The learned chief judge had previously in describing the transaction in Hildebrand's case said as follows: "But in this case I do not think the prosecutor should be deemed to have parted either with the possession of or property in the bill. It was an incomplete transaction to be consummated in the presence and under the personal control of, the prosecutor. There was no trust or confidence reposed in the prisoner, and none intended to be. The delivery of the bill and the giving change were to be simultaneous acts, and until the latter was paid the delivery was not complete. The prosecutor laid his bill upon the counter and impliedly told the prisoner he could have it on delivering to him forty-nine dollars and ninety cents. Until this was done neither possession nor property passed, and in the meantime the bill remained in legal contemplation under the control and in the possession of the prosecutor."
This opinion had the unanimous concurrence of the court. In the People v. McDonald (43 N. Y., 61), the same learned judge said: " If money or property is delivered by the owner to a person for mere custody, or for some specific purpose, the legal possession remains in the owner, and a criminal conversion of it by. the cus todian is larceny. A familiar illustration of this rule is the case of servants intrusted with the care of property belonging to their masters."
In Smith v.
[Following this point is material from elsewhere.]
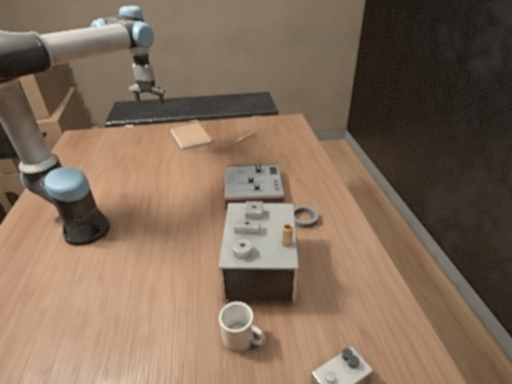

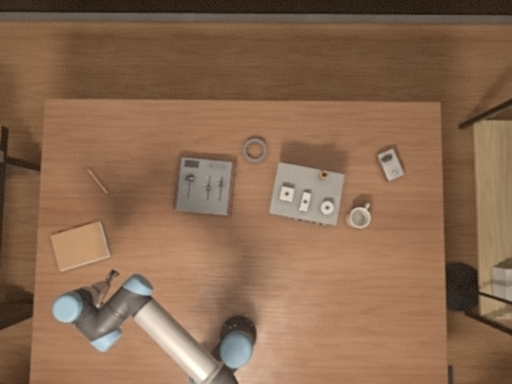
People (53 N. Y., 111), it was said by AlleN, J.: " The rule is, that when the delivery of goods is made for a certain special and particular purpose, the possession is still supposed to reside, not parted with, in the first proprietor."
In Hilderbrand's case, the possession of the bill was delivered in the bar-room of the accused, for the purpose of being changed to take out the sum of ten cents in payment for a glass of soda. The prisoner took and kept the bill and refused to deliver the change. In this case the twenty dollar gold piece was delivered in the saloon for the purpose of l>eing changed. The prisoner took the same for the purpose of getting it changed, went out to get the same with the consent of the complainant, but instead of getting it changed, he went to a gambling place; and lost it in gambling. He had nothing but a naked manual possession for a specific purpose, totally without property. The title to the coin remained in the complainant, and he could at any moment have recalled the possession before the coin was changed. If it had been taken from the possession of the prisoner by violence, the owner could have maintained trespass for injury to his property, and it would have been entirely proper, if the appellant had been robbed of the coin, to have averred, in an indictment for the robbery, the ownership in the complainant.
The distinction in the cases is so extremely " narrow" that we should have felt entirely justified in disregarding it, but for the fact that the Court of Appeals in Hildebrand v. The People, gave its sanction to the case of Reg. v. Thomas, and declared it to be sound law, thereby holding in effect that a conviction of larceny could not be sustained in a case like 'this.
We are constrained, therefore, to accept that decision as authority, and consequently, the conviction must be reversed and the appellant discharged.
Brady, J., concurred.
Present — Davis, P. J., and Beady, J.
Conviction reversed and appellant discharged.